Equity 101

Key takeaways

  • Not all equity is equal — there are many factors that will determine its value to you over time. Some you can negotiate, and some you cannot.

  • Evaluate the overall profile of the startup company — domain, growth potential, and leadership — as these are vital to the success of your equity.

It's more than just the number of options

Getting a startup job offer with 10,000 or even 25,000 cheap stock options sounds exciting, but that’s not all there is to it. Below are 5 things you need to know to really kick the tires on your prospective equity offer with a new job. 

👉 Vested’s Equity Fairness Calculator can help you compare your job offer to similar roles at similar companies. 

1. Your options type

Do you own incentive stock options (ISOs) or non-qualified stock options (NSOs)? They have very different tax treatments when it comes time to exercise. With options, you’ll have to pay to exercise them and likely pay a form of income tax when you do. ISOs are typically offered to full-time employees and are more tax-efficient; NSOs are typically given to contractors and other service providers.

👉 Hint: Don’t confuse stock options with actual shares in a company, which might come in the form of RSUs, and also have a vesting schedule. 

2. Your strike price

This is the price you’ll pay per option when you exercise. Your strike price is equal to the fair market value per share on the day you are granted your stock options. This amount could be pennies on the dollar for a seed-stage company or it could be quite high for a mature company. This is non-negotiable in most cases. You can estimate how much it will cost you to exercise your options (but likely not the associated tax bill) after you have met your one-year cliff.

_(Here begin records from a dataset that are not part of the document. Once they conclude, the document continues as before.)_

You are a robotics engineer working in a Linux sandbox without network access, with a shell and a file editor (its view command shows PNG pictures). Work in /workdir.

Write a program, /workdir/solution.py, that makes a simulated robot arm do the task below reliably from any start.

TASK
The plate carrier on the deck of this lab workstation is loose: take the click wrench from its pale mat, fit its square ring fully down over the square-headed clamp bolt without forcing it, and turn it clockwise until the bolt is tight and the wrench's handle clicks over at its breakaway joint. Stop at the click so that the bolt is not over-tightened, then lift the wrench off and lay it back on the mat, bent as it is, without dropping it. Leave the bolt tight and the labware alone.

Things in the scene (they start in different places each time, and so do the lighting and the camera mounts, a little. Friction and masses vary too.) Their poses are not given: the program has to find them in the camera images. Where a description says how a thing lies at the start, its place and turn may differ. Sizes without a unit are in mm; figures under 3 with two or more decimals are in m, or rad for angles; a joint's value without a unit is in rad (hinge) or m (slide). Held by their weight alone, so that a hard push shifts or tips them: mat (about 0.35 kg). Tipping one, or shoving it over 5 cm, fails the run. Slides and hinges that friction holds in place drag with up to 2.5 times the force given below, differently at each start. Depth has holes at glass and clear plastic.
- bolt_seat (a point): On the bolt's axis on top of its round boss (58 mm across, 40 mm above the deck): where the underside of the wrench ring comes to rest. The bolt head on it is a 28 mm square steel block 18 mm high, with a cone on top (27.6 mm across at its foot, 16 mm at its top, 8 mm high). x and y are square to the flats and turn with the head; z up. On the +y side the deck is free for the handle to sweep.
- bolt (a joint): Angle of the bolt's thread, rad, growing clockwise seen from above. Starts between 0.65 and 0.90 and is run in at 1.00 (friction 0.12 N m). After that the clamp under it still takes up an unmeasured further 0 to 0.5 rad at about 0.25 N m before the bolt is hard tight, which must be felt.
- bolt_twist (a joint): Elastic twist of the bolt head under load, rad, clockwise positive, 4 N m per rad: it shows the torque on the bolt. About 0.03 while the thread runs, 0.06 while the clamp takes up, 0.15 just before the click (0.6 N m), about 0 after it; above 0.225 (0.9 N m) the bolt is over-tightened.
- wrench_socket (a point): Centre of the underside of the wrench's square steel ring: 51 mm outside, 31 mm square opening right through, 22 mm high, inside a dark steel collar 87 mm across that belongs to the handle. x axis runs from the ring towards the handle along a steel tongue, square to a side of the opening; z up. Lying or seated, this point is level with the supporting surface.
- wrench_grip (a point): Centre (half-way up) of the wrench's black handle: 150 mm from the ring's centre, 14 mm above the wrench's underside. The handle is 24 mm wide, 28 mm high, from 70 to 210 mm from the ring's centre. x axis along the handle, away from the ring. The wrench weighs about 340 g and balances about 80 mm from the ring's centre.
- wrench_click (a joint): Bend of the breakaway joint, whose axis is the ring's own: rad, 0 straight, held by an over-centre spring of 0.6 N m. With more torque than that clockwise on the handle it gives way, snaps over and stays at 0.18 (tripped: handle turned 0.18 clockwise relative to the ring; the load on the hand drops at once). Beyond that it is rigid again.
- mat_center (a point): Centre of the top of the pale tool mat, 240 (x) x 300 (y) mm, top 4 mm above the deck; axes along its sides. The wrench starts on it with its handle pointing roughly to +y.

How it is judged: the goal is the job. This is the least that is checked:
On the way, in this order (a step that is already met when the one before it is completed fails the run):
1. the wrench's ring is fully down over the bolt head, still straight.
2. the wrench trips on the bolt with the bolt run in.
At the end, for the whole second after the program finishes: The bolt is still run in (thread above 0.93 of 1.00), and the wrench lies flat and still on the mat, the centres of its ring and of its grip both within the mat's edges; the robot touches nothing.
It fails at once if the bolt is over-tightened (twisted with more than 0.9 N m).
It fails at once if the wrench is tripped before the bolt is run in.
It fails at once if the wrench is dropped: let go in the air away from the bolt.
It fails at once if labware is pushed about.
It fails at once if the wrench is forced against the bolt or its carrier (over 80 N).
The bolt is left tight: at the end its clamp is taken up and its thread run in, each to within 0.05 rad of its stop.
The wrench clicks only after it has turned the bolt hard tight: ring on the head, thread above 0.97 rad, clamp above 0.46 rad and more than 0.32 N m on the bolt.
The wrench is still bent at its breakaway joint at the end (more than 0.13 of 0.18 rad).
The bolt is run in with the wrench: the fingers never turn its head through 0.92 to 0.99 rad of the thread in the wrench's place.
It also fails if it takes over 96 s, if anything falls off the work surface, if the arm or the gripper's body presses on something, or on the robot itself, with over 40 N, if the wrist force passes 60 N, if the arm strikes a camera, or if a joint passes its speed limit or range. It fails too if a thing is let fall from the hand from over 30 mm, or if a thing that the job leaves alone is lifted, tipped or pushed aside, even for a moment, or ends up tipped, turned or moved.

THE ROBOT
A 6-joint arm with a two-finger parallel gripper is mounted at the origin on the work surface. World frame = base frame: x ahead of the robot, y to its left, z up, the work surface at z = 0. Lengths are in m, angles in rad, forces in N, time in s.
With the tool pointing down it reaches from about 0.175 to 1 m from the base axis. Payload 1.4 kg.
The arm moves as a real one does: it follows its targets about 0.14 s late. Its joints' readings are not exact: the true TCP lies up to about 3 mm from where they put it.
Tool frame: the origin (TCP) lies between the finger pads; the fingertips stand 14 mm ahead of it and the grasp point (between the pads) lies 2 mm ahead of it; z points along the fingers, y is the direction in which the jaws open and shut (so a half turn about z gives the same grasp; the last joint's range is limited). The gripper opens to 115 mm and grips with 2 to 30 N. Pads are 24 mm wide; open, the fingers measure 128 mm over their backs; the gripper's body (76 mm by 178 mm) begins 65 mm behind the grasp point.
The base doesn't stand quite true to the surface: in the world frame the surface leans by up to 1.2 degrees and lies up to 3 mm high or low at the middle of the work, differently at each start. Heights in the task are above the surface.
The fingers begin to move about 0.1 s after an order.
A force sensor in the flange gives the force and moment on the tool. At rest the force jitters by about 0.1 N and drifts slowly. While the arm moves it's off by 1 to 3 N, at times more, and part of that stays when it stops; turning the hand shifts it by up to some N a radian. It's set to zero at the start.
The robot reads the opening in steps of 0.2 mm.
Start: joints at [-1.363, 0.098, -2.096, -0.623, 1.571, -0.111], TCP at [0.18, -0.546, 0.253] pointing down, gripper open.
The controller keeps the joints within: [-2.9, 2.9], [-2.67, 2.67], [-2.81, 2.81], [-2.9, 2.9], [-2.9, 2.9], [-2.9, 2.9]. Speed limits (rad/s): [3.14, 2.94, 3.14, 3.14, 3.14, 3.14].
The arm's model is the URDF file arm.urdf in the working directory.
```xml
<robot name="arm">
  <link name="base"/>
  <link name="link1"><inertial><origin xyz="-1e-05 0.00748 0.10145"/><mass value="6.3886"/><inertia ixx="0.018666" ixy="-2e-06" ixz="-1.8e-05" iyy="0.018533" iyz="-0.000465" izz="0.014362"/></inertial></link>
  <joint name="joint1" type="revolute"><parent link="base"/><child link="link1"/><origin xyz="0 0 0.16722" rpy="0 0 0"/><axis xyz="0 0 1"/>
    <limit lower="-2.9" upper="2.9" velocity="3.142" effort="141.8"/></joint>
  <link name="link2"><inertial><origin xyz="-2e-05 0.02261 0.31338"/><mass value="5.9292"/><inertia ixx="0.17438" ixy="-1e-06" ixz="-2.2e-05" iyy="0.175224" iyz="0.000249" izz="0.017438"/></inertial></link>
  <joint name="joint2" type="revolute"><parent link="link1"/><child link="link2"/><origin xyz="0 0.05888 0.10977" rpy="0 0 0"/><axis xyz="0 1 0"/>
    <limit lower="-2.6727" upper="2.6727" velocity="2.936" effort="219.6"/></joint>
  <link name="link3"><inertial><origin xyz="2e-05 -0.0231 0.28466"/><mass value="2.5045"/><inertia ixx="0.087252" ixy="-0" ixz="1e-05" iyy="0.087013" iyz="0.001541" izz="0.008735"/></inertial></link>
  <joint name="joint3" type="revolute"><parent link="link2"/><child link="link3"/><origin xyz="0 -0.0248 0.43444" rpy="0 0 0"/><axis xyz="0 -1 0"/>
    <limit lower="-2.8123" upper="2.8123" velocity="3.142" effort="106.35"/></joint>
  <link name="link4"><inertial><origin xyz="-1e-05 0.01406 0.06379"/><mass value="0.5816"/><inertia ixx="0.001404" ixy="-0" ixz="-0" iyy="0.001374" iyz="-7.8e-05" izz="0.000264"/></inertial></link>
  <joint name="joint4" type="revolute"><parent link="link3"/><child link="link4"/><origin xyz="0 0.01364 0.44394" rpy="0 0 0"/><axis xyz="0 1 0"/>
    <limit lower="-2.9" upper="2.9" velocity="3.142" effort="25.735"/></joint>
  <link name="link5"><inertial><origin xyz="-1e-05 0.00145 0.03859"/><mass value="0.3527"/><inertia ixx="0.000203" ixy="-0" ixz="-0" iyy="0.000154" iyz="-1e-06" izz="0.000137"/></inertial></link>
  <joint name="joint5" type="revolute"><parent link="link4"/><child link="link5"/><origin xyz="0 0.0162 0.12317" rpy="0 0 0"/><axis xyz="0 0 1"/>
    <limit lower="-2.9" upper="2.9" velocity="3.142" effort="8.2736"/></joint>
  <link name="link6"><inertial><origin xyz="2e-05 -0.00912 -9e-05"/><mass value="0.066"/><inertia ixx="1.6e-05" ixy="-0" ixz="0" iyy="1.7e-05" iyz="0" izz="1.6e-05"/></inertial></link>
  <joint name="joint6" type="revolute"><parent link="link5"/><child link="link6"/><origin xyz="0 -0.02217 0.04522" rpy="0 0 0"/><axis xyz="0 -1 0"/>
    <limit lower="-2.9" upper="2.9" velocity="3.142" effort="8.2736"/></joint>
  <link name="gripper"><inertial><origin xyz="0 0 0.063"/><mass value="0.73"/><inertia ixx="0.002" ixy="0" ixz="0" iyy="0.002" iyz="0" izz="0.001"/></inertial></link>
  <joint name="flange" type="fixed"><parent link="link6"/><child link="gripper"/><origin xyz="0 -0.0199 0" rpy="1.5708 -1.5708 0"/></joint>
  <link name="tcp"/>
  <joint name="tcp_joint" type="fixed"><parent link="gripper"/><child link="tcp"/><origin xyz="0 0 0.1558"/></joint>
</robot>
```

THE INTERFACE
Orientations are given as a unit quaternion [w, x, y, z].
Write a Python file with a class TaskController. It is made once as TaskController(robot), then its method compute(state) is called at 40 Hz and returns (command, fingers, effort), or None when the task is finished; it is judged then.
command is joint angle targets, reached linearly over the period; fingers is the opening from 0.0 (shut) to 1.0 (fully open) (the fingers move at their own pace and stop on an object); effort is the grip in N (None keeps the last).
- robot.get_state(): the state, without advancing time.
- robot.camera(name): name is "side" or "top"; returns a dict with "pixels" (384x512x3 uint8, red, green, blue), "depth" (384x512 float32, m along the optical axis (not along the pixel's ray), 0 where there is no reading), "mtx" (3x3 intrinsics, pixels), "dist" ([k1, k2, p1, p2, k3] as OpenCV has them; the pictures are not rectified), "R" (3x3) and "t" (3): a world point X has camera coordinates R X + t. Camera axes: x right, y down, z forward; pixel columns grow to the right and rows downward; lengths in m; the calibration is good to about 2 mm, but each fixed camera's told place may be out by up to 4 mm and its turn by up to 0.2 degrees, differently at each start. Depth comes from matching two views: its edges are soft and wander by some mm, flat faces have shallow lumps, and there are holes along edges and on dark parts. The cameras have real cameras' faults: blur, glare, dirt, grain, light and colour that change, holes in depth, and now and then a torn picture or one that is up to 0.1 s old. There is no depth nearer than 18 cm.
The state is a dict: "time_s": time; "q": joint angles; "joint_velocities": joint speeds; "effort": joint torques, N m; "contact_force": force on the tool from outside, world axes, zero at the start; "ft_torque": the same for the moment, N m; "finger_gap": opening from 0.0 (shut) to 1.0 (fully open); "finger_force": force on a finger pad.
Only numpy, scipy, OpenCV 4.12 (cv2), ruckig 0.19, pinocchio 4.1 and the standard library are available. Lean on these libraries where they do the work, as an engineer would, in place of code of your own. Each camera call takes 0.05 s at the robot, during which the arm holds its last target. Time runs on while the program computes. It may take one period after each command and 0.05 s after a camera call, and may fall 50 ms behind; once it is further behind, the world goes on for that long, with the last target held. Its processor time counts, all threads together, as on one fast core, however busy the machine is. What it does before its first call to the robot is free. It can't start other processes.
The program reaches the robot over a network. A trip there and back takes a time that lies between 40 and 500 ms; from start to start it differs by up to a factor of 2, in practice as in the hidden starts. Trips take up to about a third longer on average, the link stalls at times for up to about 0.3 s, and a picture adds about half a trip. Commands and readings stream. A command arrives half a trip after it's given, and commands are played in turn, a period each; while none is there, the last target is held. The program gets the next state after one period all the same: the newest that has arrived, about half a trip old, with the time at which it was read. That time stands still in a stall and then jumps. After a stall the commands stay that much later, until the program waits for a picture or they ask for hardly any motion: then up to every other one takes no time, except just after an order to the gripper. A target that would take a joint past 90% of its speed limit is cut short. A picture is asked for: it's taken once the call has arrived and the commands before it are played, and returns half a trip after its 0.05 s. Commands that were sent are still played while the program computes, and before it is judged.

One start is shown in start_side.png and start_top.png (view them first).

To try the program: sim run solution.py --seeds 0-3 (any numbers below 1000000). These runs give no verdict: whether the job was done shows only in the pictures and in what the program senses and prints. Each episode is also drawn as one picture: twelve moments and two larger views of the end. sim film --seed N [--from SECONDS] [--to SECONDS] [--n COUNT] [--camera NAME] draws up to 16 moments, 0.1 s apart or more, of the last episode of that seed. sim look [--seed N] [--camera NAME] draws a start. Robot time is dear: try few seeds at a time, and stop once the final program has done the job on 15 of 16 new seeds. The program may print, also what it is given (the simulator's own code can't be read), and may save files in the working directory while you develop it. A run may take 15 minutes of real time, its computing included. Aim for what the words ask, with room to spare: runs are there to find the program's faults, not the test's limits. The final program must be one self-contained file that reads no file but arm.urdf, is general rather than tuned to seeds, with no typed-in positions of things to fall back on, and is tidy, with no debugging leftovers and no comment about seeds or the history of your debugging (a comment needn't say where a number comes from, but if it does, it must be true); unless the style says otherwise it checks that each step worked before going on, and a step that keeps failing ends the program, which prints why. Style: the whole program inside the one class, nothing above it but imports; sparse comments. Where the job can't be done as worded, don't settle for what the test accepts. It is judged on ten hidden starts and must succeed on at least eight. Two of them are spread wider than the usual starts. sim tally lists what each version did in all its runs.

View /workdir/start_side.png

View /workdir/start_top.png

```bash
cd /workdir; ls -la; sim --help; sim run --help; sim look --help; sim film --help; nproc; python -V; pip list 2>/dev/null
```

👉 Hint: If you start at an early seed-stage company and the strike price is very, very low, it may make sense to exercise early. Otherwise, consider starting a sidecar savings account to save up for your exercise or make a plan to use option funding.

3. Your vesting schedule

Until your equity has vested, it's not really yours yet. Vesting means the release of the company's take-back right and the start of your ownership of the option. It’s typical to vest monthly over four years with a one-year cliff (a minimum amount of time you need to work to earn your equity). If you receive additional stock option grants, you could have overlapping vesting schedules. Negotiating for an accelerated vesting schedule might be tough (e.g. reducing the cliff to six months) as this structure is designed for employee incentives and talent retention. However, if there is an imminent liquidity event on the horizon that could be one important reason to ask for a faster timeline.

4. Your exercise window

Technically called a post-termination exercise window (“PTE window”) this is how much time you have to exercise your options when you leave your company. It could range from 30 days to 10 years. Make sure you read the fine print in your stock option agreement to be clear on what that window of time is so you’re not scrambling for the cash when it comes time to exercise down the road. You may be able to negotiate for a longer exercise window. If not, you can always use option funding to cover the costs without risking cash out of your pocket.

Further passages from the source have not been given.